Expect chicken-themed games, a “Run Like a Headless Chicken” 5K race, live entertainment, and vendors selling food that leans hard into the poultry theme. Kids absolutely love it, and adults who thought they were too cool for a chicken festival tend to leave with festival merchandise and enormous smiles.

Fruita sits just outside Grand Junction on the western slope, making it a natural stop if you are already exploring that part of the state. The festival draws thousands of visitors each year, so book accommodations ahead of time.

Honestly, few things in life are as satisfying as standing in a crowd of strangers all bonding over a chicken that beat the odds in the most dramatic way possible.

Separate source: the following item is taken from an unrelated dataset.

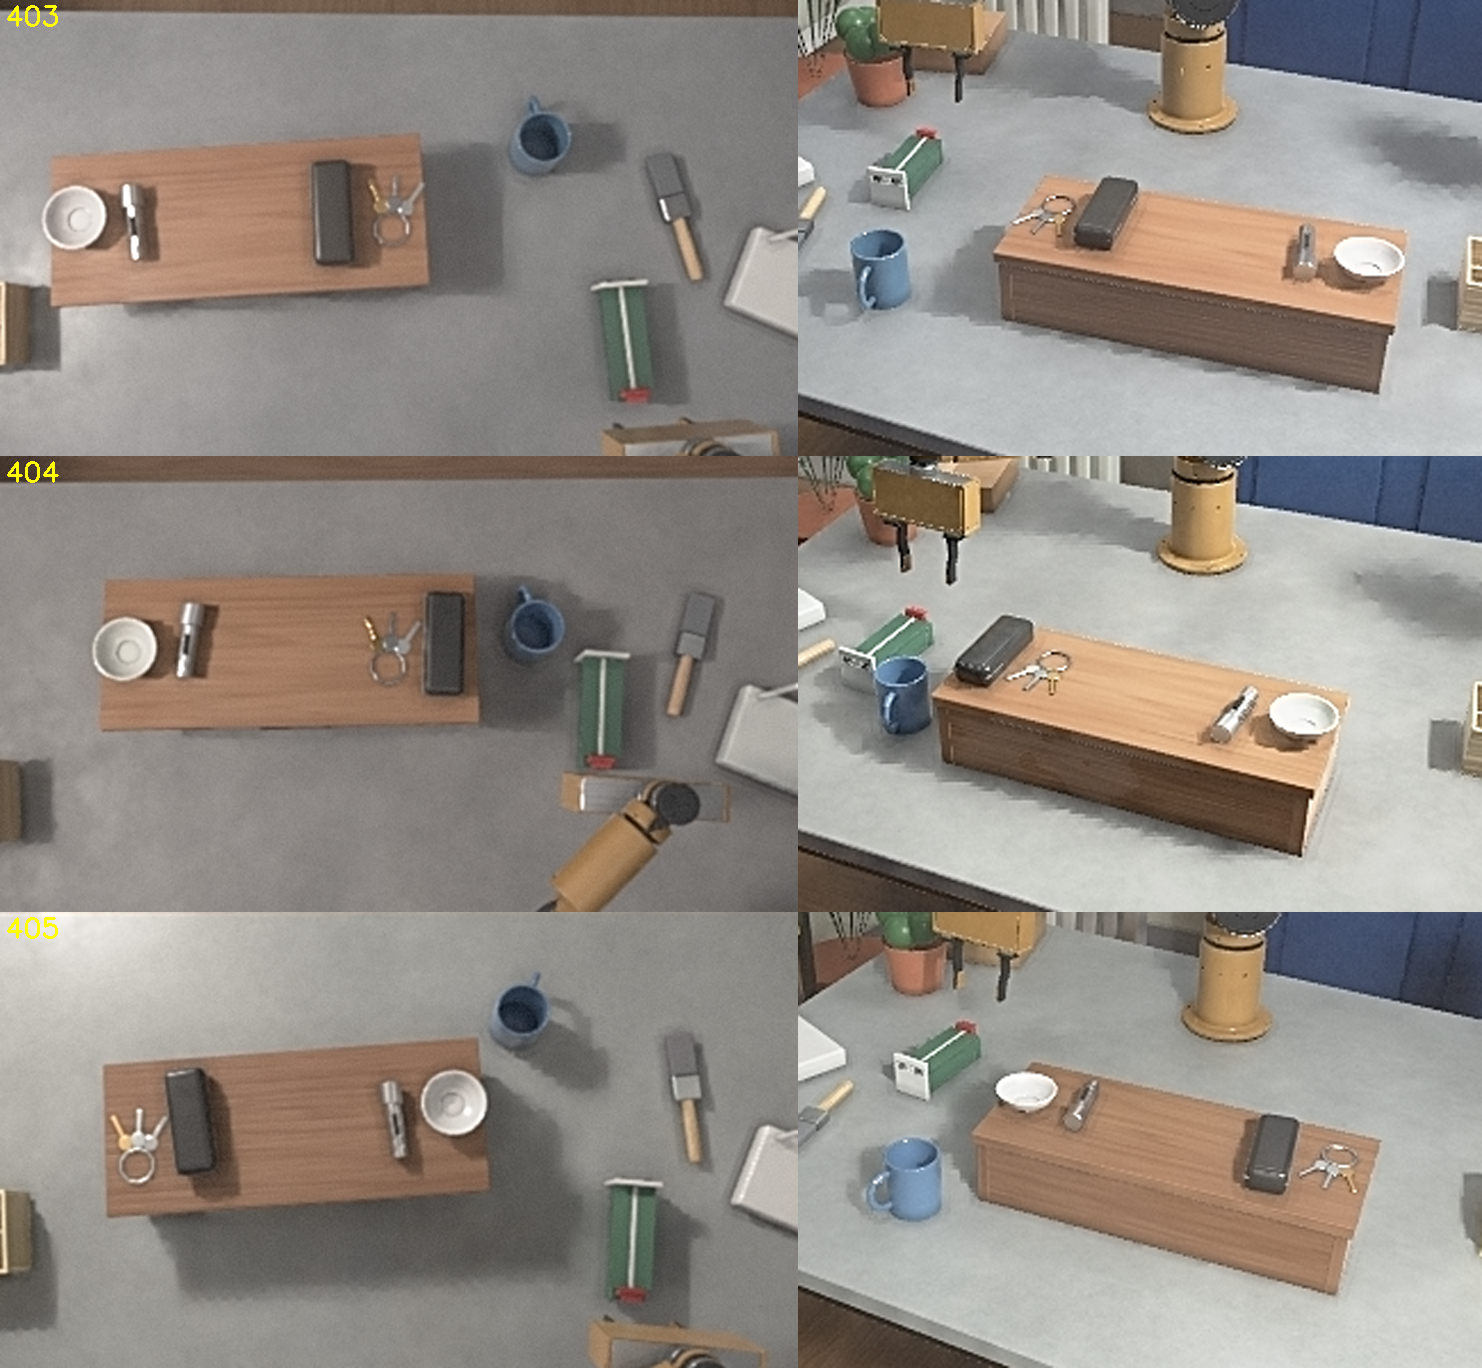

2. The Great Fruitcake Toss

The Great Fruitcake Toss
© Monastery Fruitcake

January in Manitou Springs brings one of Colorado’s most cathartic traditions: people hurling fruitcakes as far as humanly possible at Memorial Park, 502 Manitou Avenue, Manitou Springs, CO 80829.

The Great Fruitcake Toss started as a way to deal with all those holiday gifts nobody actually wanted to eat, and it has grown into a beloved annual event that draws competitors with homemade launching devices worthy of a backyard engineering competition.

Contestants bring their own fruitcakes and their own throwing techniques. Some go old-school and fling by hand.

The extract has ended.